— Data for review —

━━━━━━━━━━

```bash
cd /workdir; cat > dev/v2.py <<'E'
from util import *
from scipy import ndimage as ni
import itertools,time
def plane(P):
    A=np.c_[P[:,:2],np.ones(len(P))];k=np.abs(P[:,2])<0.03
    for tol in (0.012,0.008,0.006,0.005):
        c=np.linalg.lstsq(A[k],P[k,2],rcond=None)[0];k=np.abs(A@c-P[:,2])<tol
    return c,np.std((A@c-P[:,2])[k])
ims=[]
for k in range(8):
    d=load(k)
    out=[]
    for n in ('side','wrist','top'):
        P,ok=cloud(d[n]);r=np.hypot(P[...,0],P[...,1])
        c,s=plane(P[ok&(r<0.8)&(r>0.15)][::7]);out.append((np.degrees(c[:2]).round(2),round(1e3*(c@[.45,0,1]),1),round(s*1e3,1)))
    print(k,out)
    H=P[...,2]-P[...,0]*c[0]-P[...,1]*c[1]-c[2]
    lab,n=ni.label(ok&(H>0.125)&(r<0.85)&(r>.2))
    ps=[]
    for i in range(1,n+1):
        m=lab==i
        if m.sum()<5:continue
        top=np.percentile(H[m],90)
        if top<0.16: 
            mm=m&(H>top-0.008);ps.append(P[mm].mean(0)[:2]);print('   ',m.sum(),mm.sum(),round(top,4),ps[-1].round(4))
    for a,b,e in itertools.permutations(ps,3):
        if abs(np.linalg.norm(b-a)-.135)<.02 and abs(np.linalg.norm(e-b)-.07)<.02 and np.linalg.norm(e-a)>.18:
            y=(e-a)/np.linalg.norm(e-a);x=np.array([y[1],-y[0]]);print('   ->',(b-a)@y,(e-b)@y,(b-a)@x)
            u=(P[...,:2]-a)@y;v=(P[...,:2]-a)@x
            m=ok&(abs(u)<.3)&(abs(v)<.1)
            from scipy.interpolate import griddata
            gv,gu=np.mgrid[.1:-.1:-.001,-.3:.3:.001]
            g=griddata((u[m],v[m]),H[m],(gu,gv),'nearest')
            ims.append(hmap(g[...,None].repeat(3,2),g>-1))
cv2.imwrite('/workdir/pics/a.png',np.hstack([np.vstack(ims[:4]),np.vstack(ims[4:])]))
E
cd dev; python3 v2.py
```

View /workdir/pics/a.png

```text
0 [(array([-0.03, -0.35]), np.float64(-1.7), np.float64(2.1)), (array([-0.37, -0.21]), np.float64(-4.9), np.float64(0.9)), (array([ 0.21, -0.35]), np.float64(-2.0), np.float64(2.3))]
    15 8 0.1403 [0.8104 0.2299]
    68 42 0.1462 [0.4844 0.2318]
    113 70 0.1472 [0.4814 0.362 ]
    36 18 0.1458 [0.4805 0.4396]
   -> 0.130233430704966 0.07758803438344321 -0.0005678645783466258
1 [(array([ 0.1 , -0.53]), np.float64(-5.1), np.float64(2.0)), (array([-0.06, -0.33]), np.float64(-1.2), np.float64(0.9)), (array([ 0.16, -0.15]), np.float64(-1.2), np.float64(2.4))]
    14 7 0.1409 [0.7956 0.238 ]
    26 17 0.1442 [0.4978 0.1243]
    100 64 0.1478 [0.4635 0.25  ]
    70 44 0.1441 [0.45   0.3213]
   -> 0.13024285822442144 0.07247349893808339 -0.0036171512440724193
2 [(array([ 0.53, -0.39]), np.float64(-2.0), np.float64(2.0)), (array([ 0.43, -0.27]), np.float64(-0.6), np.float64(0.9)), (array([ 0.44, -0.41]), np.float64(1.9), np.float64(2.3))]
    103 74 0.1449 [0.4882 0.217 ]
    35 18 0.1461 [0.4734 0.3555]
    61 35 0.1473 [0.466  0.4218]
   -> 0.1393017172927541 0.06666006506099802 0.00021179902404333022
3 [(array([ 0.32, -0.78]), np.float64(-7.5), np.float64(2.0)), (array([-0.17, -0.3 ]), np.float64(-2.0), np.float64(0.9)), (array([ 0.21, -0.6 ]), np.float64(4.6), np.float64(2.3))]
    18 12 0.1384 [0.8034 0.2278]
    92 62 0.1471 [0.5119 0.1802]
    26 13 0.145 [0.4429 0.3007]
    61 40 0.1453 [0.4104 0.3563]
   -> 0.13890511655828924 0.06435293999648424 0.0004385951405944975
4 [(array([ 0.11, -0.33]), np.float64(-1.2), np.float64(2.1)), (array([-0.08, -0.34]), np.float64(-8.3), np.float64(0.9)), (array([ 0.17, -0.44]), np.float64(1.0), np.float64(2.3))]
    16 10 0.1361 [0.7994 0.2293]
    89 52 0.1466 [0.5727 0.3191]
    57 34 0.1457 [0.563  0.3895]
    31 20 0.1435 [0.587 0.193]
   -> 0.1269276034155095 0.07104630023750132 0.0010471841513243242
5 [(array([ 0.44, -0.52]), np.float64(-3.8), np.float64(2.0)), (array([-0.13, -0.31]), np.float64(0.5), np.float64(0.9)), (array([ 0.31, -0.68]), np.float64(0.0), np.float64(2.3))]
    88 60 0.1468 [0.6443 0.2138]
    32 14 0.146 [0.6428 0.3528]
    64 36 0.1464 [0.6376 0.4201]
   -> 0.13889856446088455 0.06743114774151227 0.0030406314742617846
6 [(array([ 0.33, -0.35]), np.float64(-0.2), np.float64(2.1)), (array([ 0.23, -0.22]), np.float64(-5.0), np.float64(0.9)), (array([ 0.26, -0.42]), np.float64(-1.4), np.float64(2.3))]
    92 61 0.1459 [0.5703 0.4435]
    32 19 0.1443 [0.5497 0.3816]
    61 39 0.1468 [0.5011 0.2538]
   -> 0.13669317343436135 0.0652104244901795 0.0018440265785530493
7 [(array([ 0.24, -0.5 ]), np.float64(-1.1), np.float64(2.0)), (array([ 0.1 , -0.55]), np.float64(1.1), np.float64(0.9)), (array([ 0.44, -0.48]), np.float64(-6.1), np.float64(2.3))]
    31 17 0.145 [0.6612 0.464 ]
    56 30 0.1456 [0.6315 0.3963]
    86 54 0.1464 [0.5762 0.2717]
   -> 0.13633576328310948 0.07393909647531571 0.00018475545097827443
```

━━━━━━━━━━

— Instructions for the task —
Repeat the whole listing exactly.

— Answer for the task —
```bash
cd /workdir; cat > dev/v2.py <<'E'
from util import *
from scipy import ndimage as ni
import itertools,time
def plane(P):
    A=np.c_[P[:,:2],np.ones(len(P))];k=np.abs(P[:,2])<0.03
    for tol in (0.012,0.008,0.006,0.005):
        c=np.linalg.lstsq(A[k],P[k,2],rcond=None)[0];k=np.abs(A@c-P[:,2])<tol
    return c,np.std((A@c-P[:,2])[k])
ims=[]
for k in range(8):
    d=load(k)
    out=[]
    for n in ('side','wrist','top'):
        P,ok=cloud(d[n]);r=np.hypot(P[...,0],P[...,1])
        c,s=plane(P[ok&(r<0.8)&(r>0.15)][::7]);out.append((np.degrees(c[:2]).round(2),round(1e3*(c@[.45,0,1]),1),round(s*1e3,1)))
    print(k,out)
    H=P[...,2]-P[...,0]*c[0]-P[...,1]*c[1]-c[2]
    lab,n=ni.label(ok&(H>0.125)&(r<0.85)&(r>.2))
    ps=[]
    for i in range(1,n+1):
        m=lab==i
        if m.sum()<5:continue
        top=np.percentile(H[m],90)
        if top<0.16: 
            mm=m&(H>top-0.008);ps.append(P[mm].mean(0)[:2]);print('   ',m.sum(),mm.sum(),round(top,4),ps[-1].round(4))
    for a,b,e in itertools.permutations(ps,3):
        if abs(np.linalg.norm(b-a)-.135)<.02 and abs(np.linalg.norm(e-b)-.07)<.02 and np.linalg.norm(e-a)>.18:
            y=(e-a)/np.linalg.norm(e-a);x=np.array([y[1],-y[0]]);print('   ->',(b-a)@y,(e-b)@y,(b-a)@x)
            u=(P[...,:2]-a)@y;v=(P[...,:2]-a)@x
            m=ok&(abs(u)<.3)&(abs(v)<.1)
            from scipy.interpolate import griddata
            gv,gu=np.mgrid[.1:-.1:-.001,-.3:.3:.001]
            g=griddata((u[m],v[m]),H[m],(gu,gv),'nearest')
            ims.append(hmap(g[...,None].repeat(3,2),g>-1))
cv2.imwrite('/workdir/pics/a.png',np.hstack([np.vstack(ims[:4]),np.vstack(ims[4:])]))
E
cd dev; python3 v2.py
```

View /workdir/pics/a.png

```text
0 [(array([-0.03, -0.35]), np.float64(-1.7), np.float64(2.1)), (array([-0.37, -0.21]), np.float64(-4.9), np.float64(0.9)), (array([ 0.21, -0.35]), np.float64(-2.0), np.float64(2.3))]
    15 8 0.1403 [0.8104 0.2299]
    68 42 0.1462 [0.4844 0.2318]
    113 70 0.1472 [0.4814 0.362 ]
    36 18 0.1458 [0.4805 0.4396]
   -> 0.130233430704966 0.07758803438344321 -0.0005678645783466258
1 [(array([ 0.1 , -0.53]), np.float64(-5.1), np.float64(2.0)), (array([-0.06, -0.33]), np.float64(-1.2), np.float64(0.9)), (array([ 0.16, -0.15]), np.float64(-1.2), np.float64(2.4))]
    14 7 0.1409 [0.7956 0.238 ]
    26 17 0.1442 [0.4978 0.1243]
    100 64 0.1478 [0.4635 0.25  ]
    70 44 0.1441 [0.45   0.3213]
   -> 0.13024285822442144 0.07247349893808339 -0.0036171512440724193
2 [(array([ 0.53, -0.39]), np.float64(-2.0), np.float64(2.0)), (array([ 0.43, -0.27]), np.float64(-0.6), np.float64(0.9)), (array([ 0.44, -0.41]), np.float64(1.9), np.float64(2.3))]
    103 74 0.1449 [0.4882 0.217 ]
    35 18 0.1461 [0.4734 0.3555]
    61 35 0.1473 [0.466  0.4218]
   -> 0.1393017172927541 0.06666006506099802 0.00021179902404333022
3 [(array([ 0.32, -0.78]), np.float64(-7.5), np.float64(2.0)), (array([-0.17, -0.3 ]), np.float64(-2.0), np.float64(0.9)), (array([ 0.21, -0.6 ]), np.float64(4.6), np.float64(2.3))]
    18 12 0.1384 [0.8034 0.2278]
    92 62 0.1471 [0.5119 0.1802]
    26 13 0.145 [0.4429 0.3007]
    61 40 0.1453 [0.4104 0.3563]
   -> 0.13890511655828924 0.06435293999648424 0.0004385951405944975
4 [(array([ 0.11, -0.33]), np.float64(-1.2), np.float64(2.1)), (array([-0.08, -0.34]), np.float64(-8.3), np.float64(0.9)), (array([ 0.17, -0.44]), np.float64(1.0), np.float64(2.3))]
    16 10 0.1361 [0.7994 0.2293]
    89 52 0.1466 [0.5727 0.3191]
    57 34 0.1457 [0.563  0.3895]
    31 20 0.1435 [0.587 0.193]
   -> 0.1269276034155095 0.07104630023750132 0.0010471841513243242
5 [(array([ 0.44, -0.52]), np.float64(-3.8), np.float64(2.0)), (array([-0.13, -0.31]), np.float64(0.5), np.float64(0.9)), (array([ 0.31, -0.68]), np.float64(0.0), np.float64(2.3))]
    88 60 0.1468 [0.6443 0.2138]
    32 14 0.146 [0.6428 0.3528]
    64 36 0.1464 [0.6376 0.4201]
   -> 0.13889856446088455 0.06743114774151227 0.0030406314742617846
6 [(array([ 0.33, -0.35]), np.float64(-0.2), np.float64(2.1)), (array([ 0.23, -0.22]), np.float64(-5.0), np.float64(0.9)), (array([ 0.26, -0.42]), np.float64(-1.4), np.float64(2.3))]
    92 61 0.1459 [0.5703 0.4435]
    32 19 0.1443 [0.5497 0.3816]
    61 39 0.1468 [0.5011 0.2538]
   -> 0.13669317343436135 0.0652104244901795 0.0018440265785530493
7 [(array([ 0.24, -0.5 ]), np.float64(-1.1), np.float64(2.0)), (array([ 0.1 , -0.55]), np.float64(1.1), np.float64(0.9)), (array([ 0.44, -0.48]), np.float64(-6.1), np.float64(2.3))]
    31 17 0.145 [0.6612 0.464 ]
    56 30 0.1456 [0.6315 0.3963]
    86 54 0.1464 [0.5762 0.2717]
   -> 0.13633576328310948 0.07393909647531571 0.00018475545097827443
```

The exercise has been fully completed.